The question I want to address today came to me from a person who has access to a gym and already has a strong cardio element to her workout, but she wants to add a resistance training element. She asked what kind of routine she should do, and if she should use the machines at the gym or free weights.At FitDaily I typically focus on those who want to workout from home, so I suggest stretch bands or adjustable dumbbells. So this is a very valid question for a person who has access to aa full line of equipment at the local gym. With so many options comes indecision.
The answer is all about the training regimen. It boils down to compound exercises versus isolated strength exercises. Most machines in the gym, with the exception of a cable cross machine and perhaps a few others, are designed to isolate a specific muscle or muscle group. Many free weight exercises are also designed to isolate muscles and muscle groups, but they also add an element of balance and stabilization to the exercise, which engages other muscles.
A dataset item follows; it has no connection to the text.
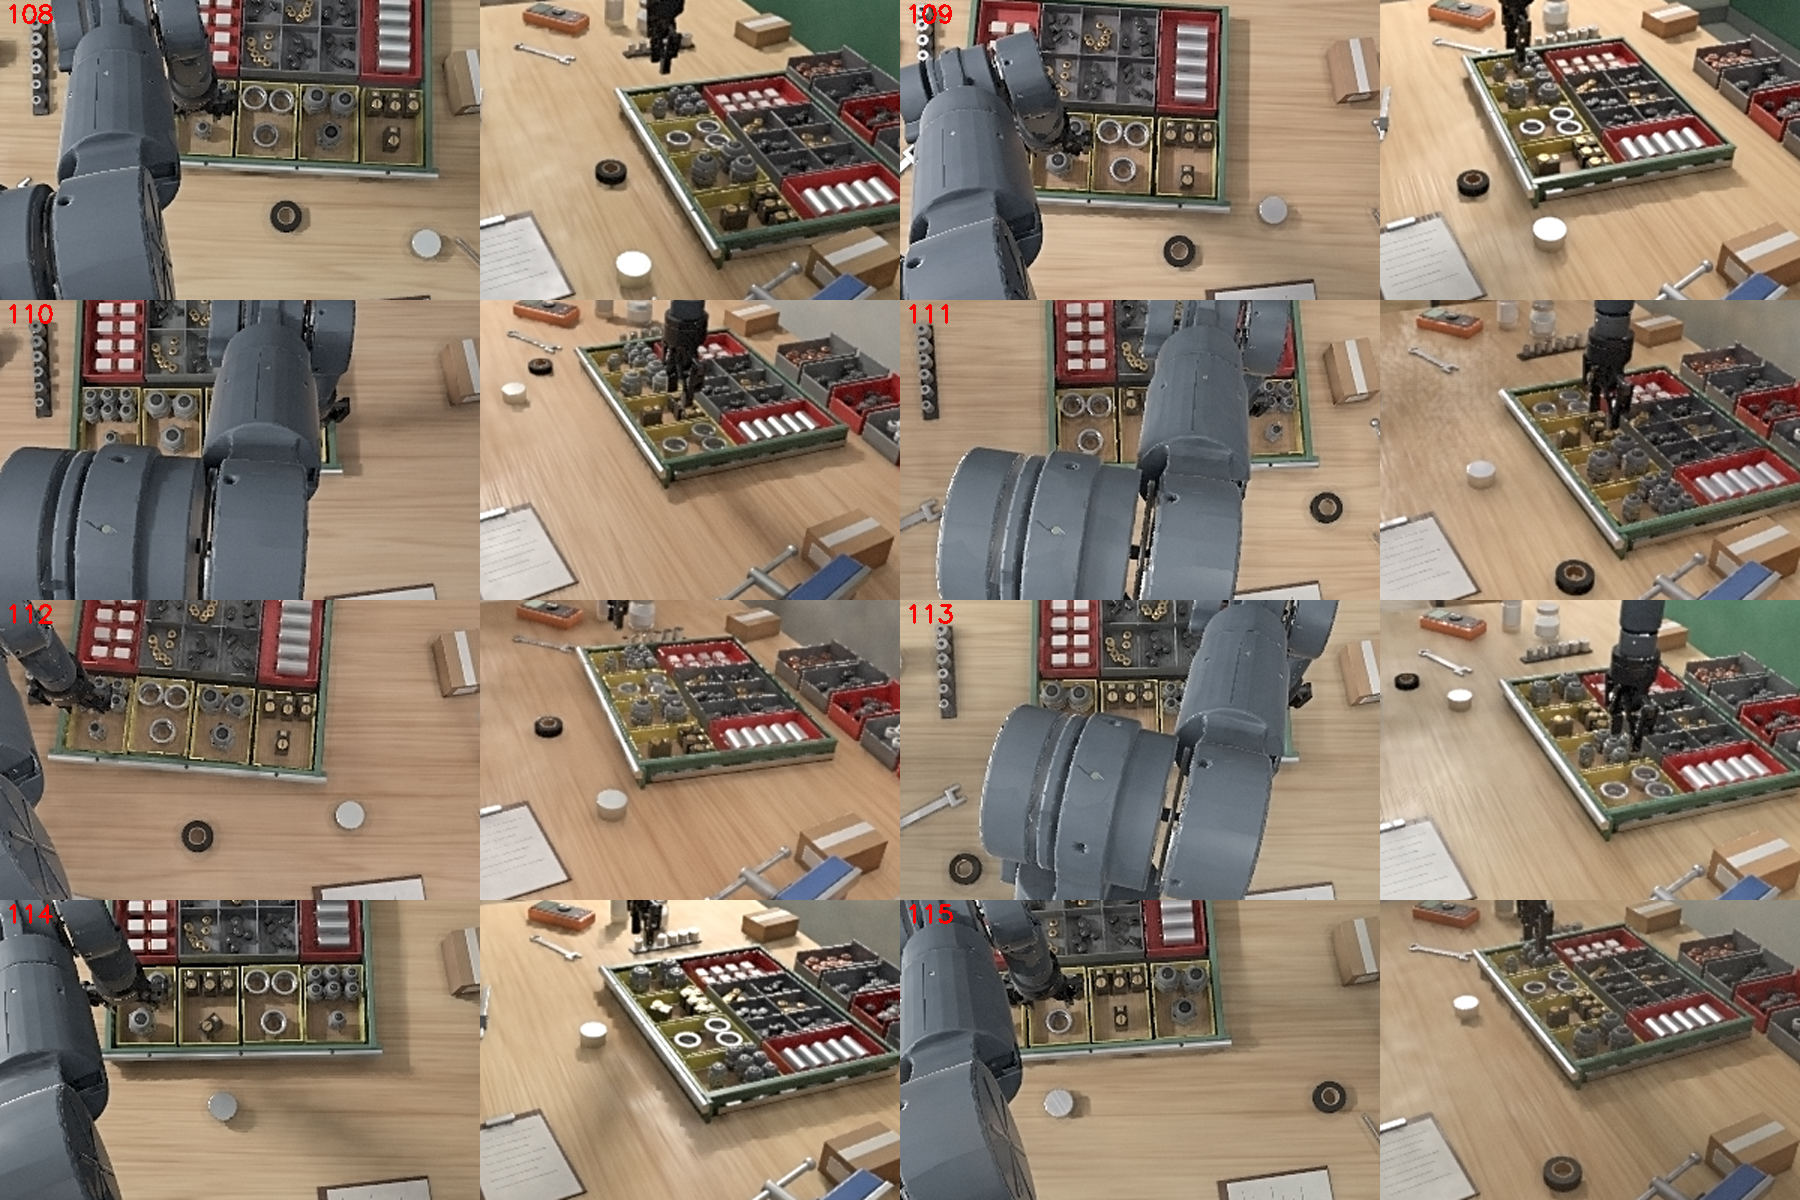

The simple answer is that unless you plan to be a bodybuilder who wants to focus on the growth of very specific muscles, you want to engage as many muscles as possible throughout your workout. This includes your core to stabilize your body, and all the tiny balancing muscles you need to stabilize free weights.
Here's an example. You could do a leg circuit where you do leg extensions, hip adduction, and hip abduction. Each one of these isolates certain parts of the upper leg/hip muscles. Or instead of that you could work on weighted or unweighted squats, lunges, step-ups, or another similar more functional exercise. By more functional I mean something that is more similar to motions you will use in your life somehow.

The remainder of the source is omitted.